WASHINGTON (7/10/13)--The Federal Deposit Insurance Corp. and the Office of the Comptroller of the Currency on Tuesday approved interim final rules to implement Basel III regulatory capital reforms in the United States, joining the Federal Reserve, which approved its own final rules earlier this month.
The Basel III changes "will create a stronger, more resilient industry better able to withstand environments of economic stress in the future," FDIC Chairman Martin Gruenberg said.
The international bank rules, which will require banks to hold more capital as a buffer against future financial shocks, do not apply to credit unions in the United States. In general, the Basel III standards are intended to apply to "internationally active" banks, but can be applied to credit unions in other countries as well.

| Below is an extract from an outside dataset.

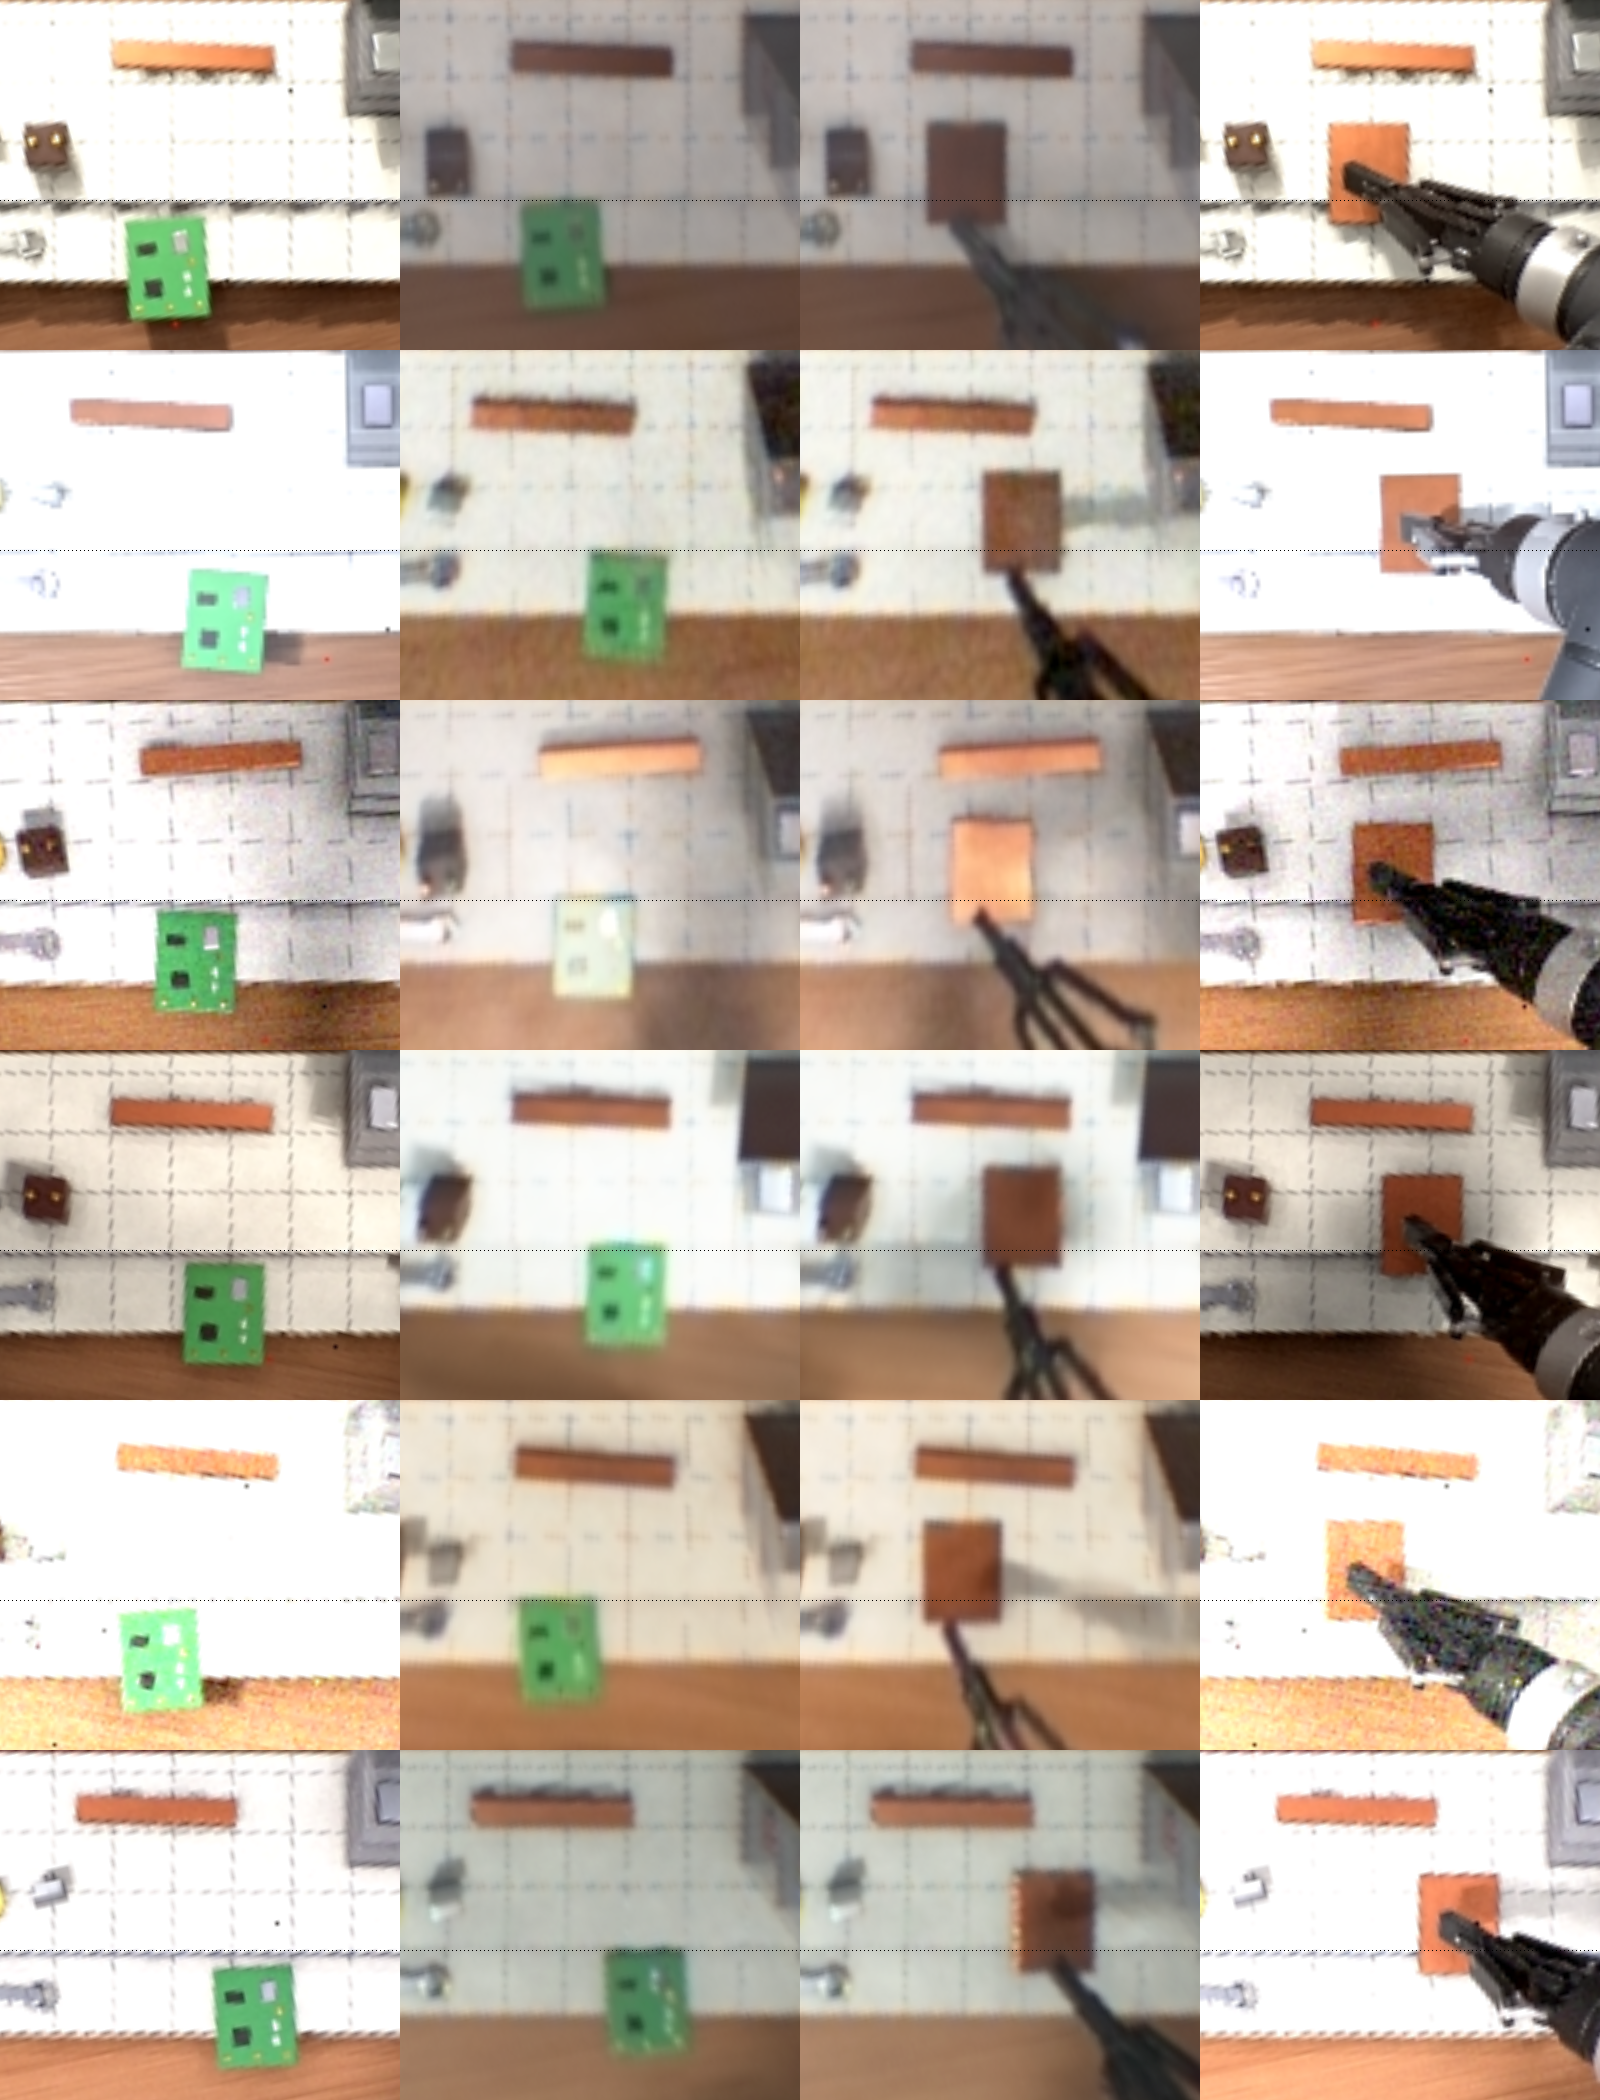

Basel III standards for banks in the United States will require common equity of 4.5%. Banks also must hold a 2.5% conservation buffer, which will be gradually introduced, and to increase their Tier 1 levels from 4% to 6%. The rule includes a minimum leverage ratio of 4% for all banking organizations.
The phase-in period for smaller, less complex banking organizations will not begin until January 2015 while the phase-in period for larger institutions begins in January 2014.
The FDIC also approved a joint interagency Notice of Proposed Rulemaking to strengthen the supplementary leverage requirements for large, systemically important financial institutions.